Alabama State students conduct needed therapy for Uganda’s forgotten orphans

Alabama State students conduct needed therapy for Uganda’s forgotten orphans
Alabama State University's Dr. Jewell Dickson in Uganda's Home of Hope orphanage, where she directs treatment from ASU's Occupational Therapy students to the country's forgotten children. (Alabama State University)

It’s a “bright star” for Alabama State University’s Occupational Therapy students to be actively involved in giving treatment to children in Uganda’s Home of Hope orphanage, said Dr. Susan Denham, the university’s O.T. chair.

“Making a difference in the lives of the infirm and destitute is among what ASU teaches its student-scholars to do in life, and our Ugandan O.T. team of faculty and students does that and more,” Denham said.

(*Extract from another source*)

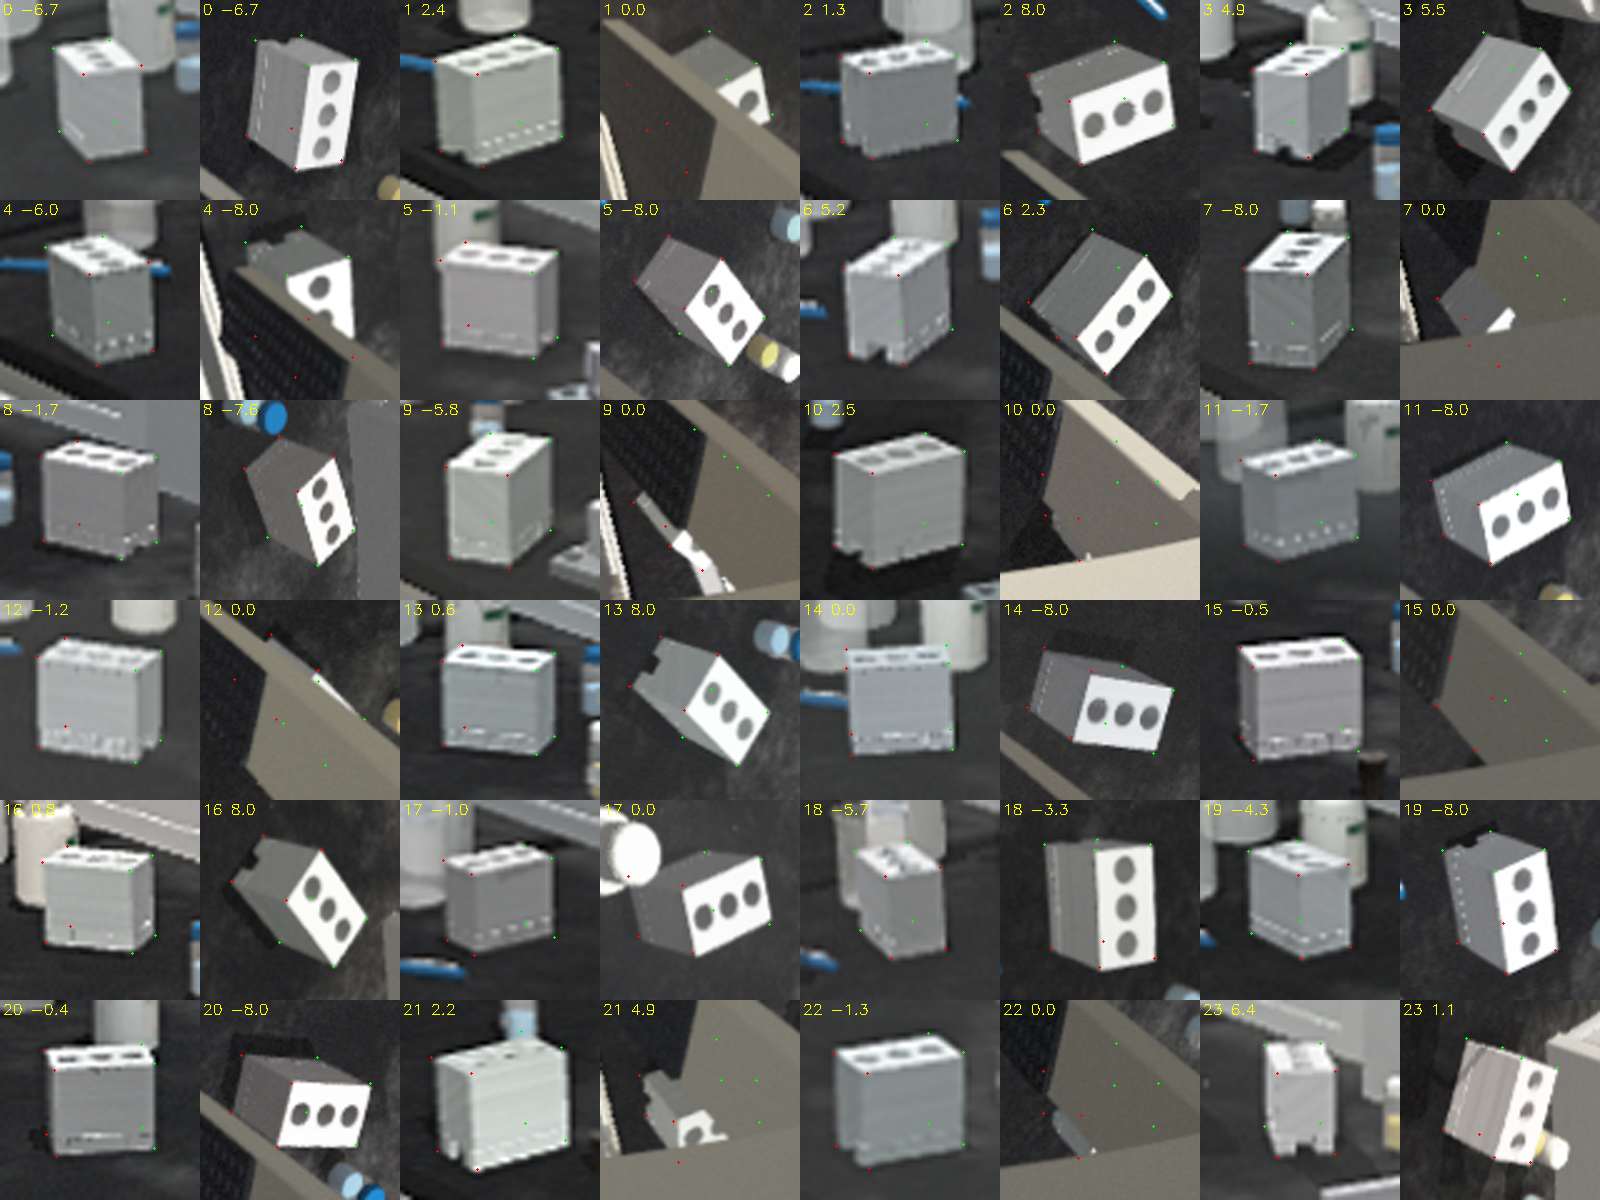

For more than two weeks this month, Dr. Jewell Dickson, professor of O.T. at ASU and the organizer of ASU’s Ugandan outreach program, took four gifted master’s-level O.T. students from Alabama State (Kaitland Guillory, Broghan Freeland, Lakeyn Edwards and Morgan Todd) halfway across the world to Jinja, Uganda, in West Africa at their own expense. There, they administered hands-on occupational therapy treatment to 60-plus children housed in the Home of Hope facility.

Jinja is a town in southern Uganda on the shore of Lake Victoria, the source of the Nile River. The orphanage there doesn’t offer much cutting-edge equipment and facilities that are common in American O.T. clinics. ASU has helped the facility by sending students there for the past four years under Dickson’s leadership.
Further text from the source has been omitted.